Document Cited Authorities (7) Cited in Related

David Findling, The Findling Law Firm, PLC, Royal Oak, Michigan, Attorney for Debtor.

Joseph K. Grekin, Leon N. Mayer, Michael E. Baum, Schafer and Weiner, PLLC, Attorneys for Howard Baum.

Jerome D. Frank, Tami R. Salzbrenner, Frank & Frank, PLLC, Farmington Hills, Michigan, Attorneys for Alliance Equities, LLC.

Marilyn R. Somers-Kantzer, Detroit, Michigan, Attorney for Tammy L. Terry, Chapter 13 Trustee.

OPINION AND ORDER GRANTING MOTION TO DISQUALIFY DEBTOR'S COUNSEL

Thomas J. Tucker, United States Bankruptcy Judge

A. Introduction

In this Chapter 13 case, the Debtor's attorney is also a pre-petition creditor, holding a claim for attorney fees that is potentially very large, but that is entirely unliquidated and in part contingent. The fees were incurred in representing the Debtor in several years of state court litigation that is not yet completed. The question now before the Court is whether the Debtor's attorney has a disqualifying conflict of interest, such that he may not represent the Debtor in this bankruptcy case. The Court answers this question "yes," and therefore will disqualify the Debtor's attorney.

B. Procedural background

This case is before the Court on the motion filed by a creditor, Howard Baum, entitled "Howard Baum's Motion to Disqualify David Findling As Attorney For The Debtor" (Docket # 73, the "Motion"). The Debtor and her attorney objected to the Motion. A party in interest, Alliance Equities, LLC, filed a paper concurring in the Motion.

The Court held a telephonic hearing on the Motion on April 21, 2022. After the hearing, on April 21, 2022, the Court entered an order allowing the Debtor to file certain specified documents, no later than April 27, 2022.1 The Debtor did file such documents, on April 27, 2022, and then the Debtor filed corrected versions of such documents on April 29, 2022. Howard Baum filed a supplemental brief on April 29, 2022.2

The Court has considered all of the documents that have been filed relating to the Motion, and has considered all of the written and oral arguments of the parties. The Motion is now ready for decision.

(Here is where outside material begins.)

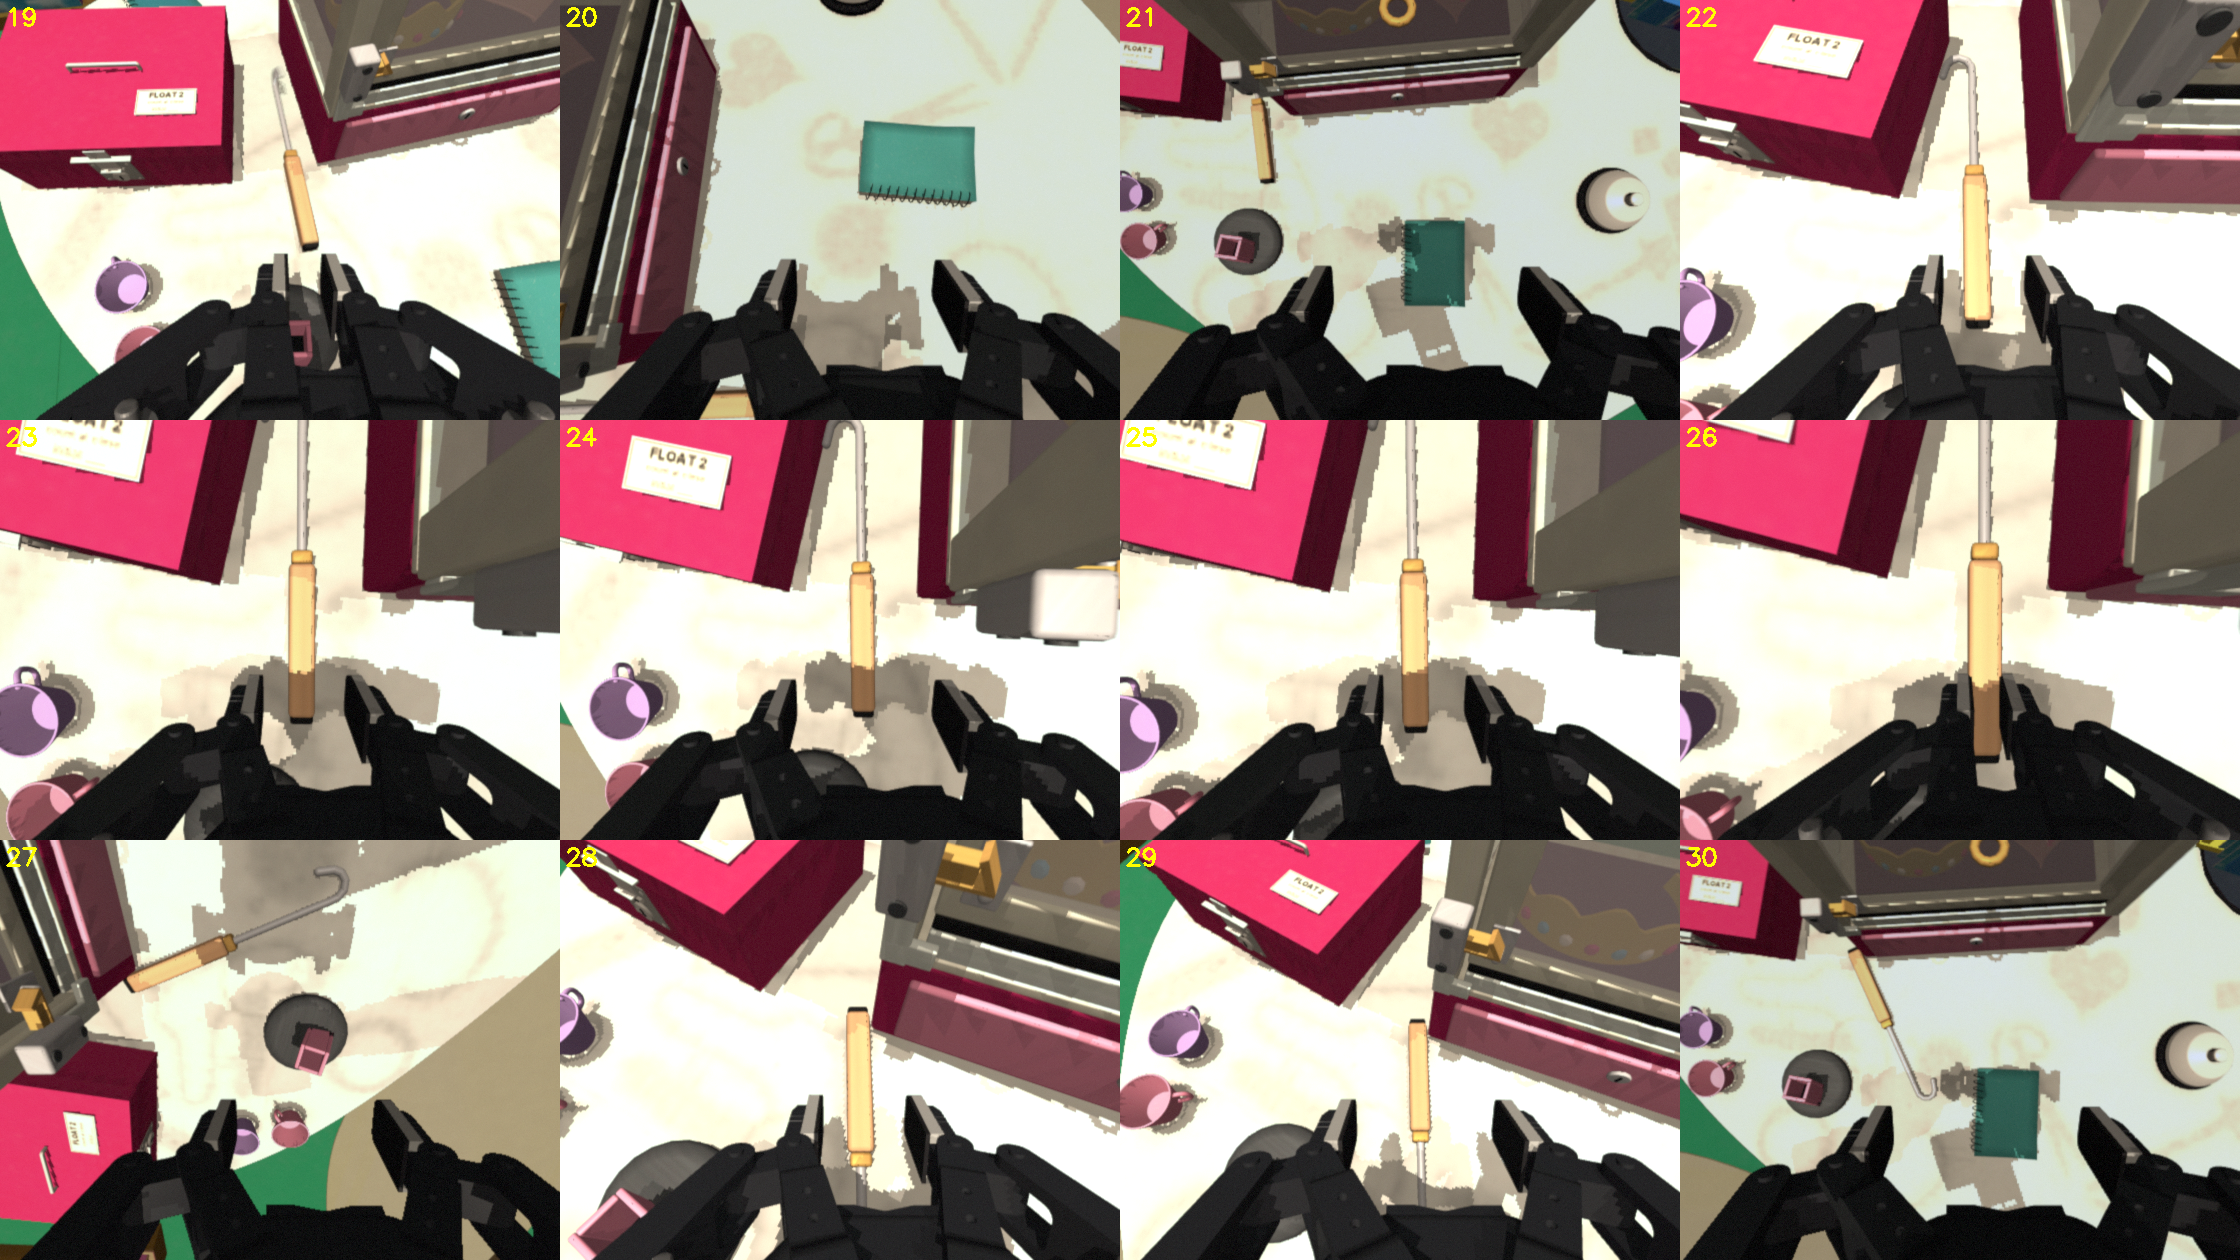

The Motion seeks an order disqualifying the Debtor's attorney, David Findling ("Findling"), and Findling's law firm, from representing the Debtor in this Chapter 13 bankruptcy case. Howard Baum argues that Findling and his law firm have a conflict of interest, arising out of their status as pre-petition creditors of the Debtor, and that Mich. Rules Prof. Conduct r.1.7 precludes them from representing the Debtor in this Chapter 13 bankruptcy case.

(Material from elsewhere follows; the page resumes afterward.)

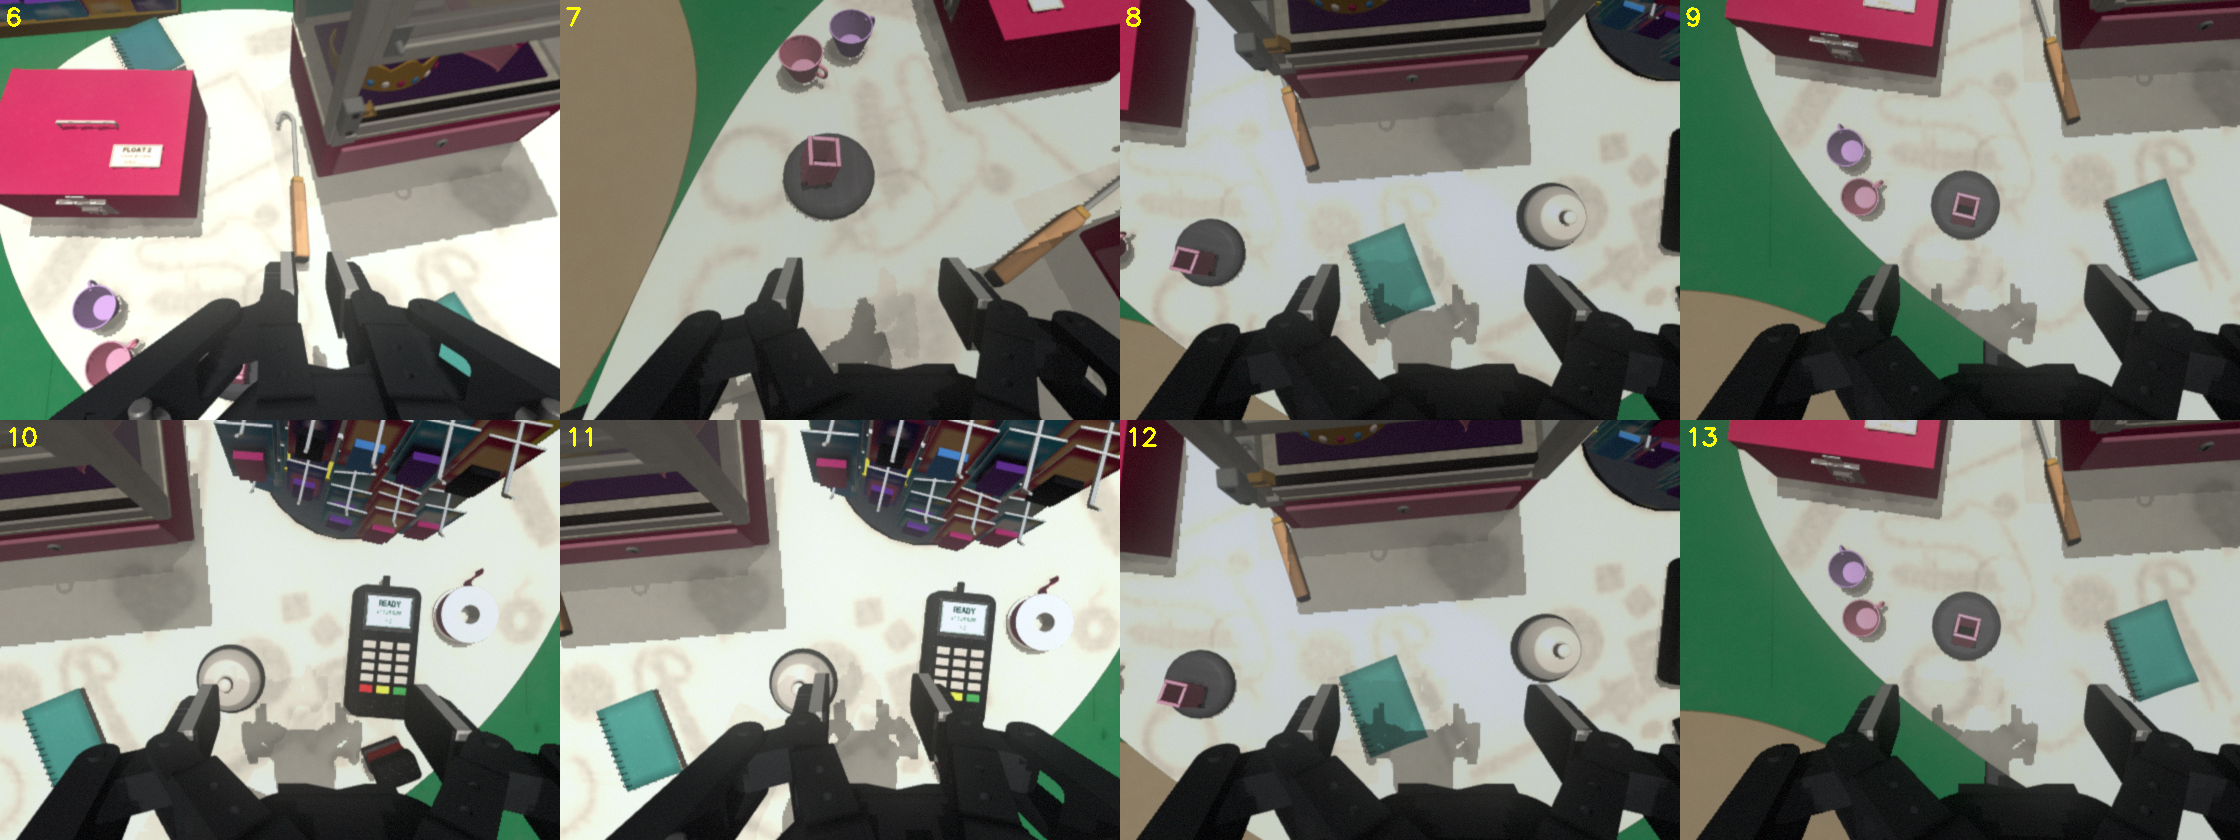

The Court agrees, and will grant the Motion, for the reasons stated below.

C. Discussion

Certain statements made by Findling at the April 21, 2022 hearing, and certain documents filed by Findling after the hearing, have addressed some of the arguments made by the movant, Howard Baum, in support of the Motion. These include the amended Rule 2016(b) Statement filed by the Debtor on April 22, 2022,3 and the amended Chapter 13 plan filed by the Debtor on April 27, 2022, and its corrected version filed on April 28, 2022.4 But Findling, and his law firm, The Findling Law Firm, P.L.C. (the "Findling firm") still have a conflict of interest in representing the Debtor in this Chapter 13 bankruptcy case.

1. The pre-petition claims of Findling and the Findling firm
a. Findling's work for the Debtor in extensive pre-petition state court litigation

The conflict arises from the fact that Findling and the Findling firm are pre-petition creditors of the Debtor. For several years before the Debtor filed this bankruptcy case on February 2, 2022, Findling and the Findling firm represented the Debtor in several complex, related pieces of state court litigation.

All that litigation arose initially from the Debtor's claim that in February 2012, the Debtor told her then-husband, David Baum, and his brother, Howard Baum, that she intended to file for divorce. Shortly after that, the Debtor alleged, David Baum made fraudulent transfers of all of the parties’ marital property to companies owned and operated by Howard Baum. The Debtor sought to remedy that. For example, the Debtor filed a fraudulent transfer action against Fraser Equities, LLC ("Fraser"), a company owned and operated by Howard Baum, to recover some of the fraudulent transfers. That action was filed in 2015 in the Oakland County, Michigan Circuit Court, Case No. 2015-149725-CZ (the "Fraser Action"). After a jury trial, the Debtor obtained a judgment against Fraser on September 30, 2019, for $862,278.71.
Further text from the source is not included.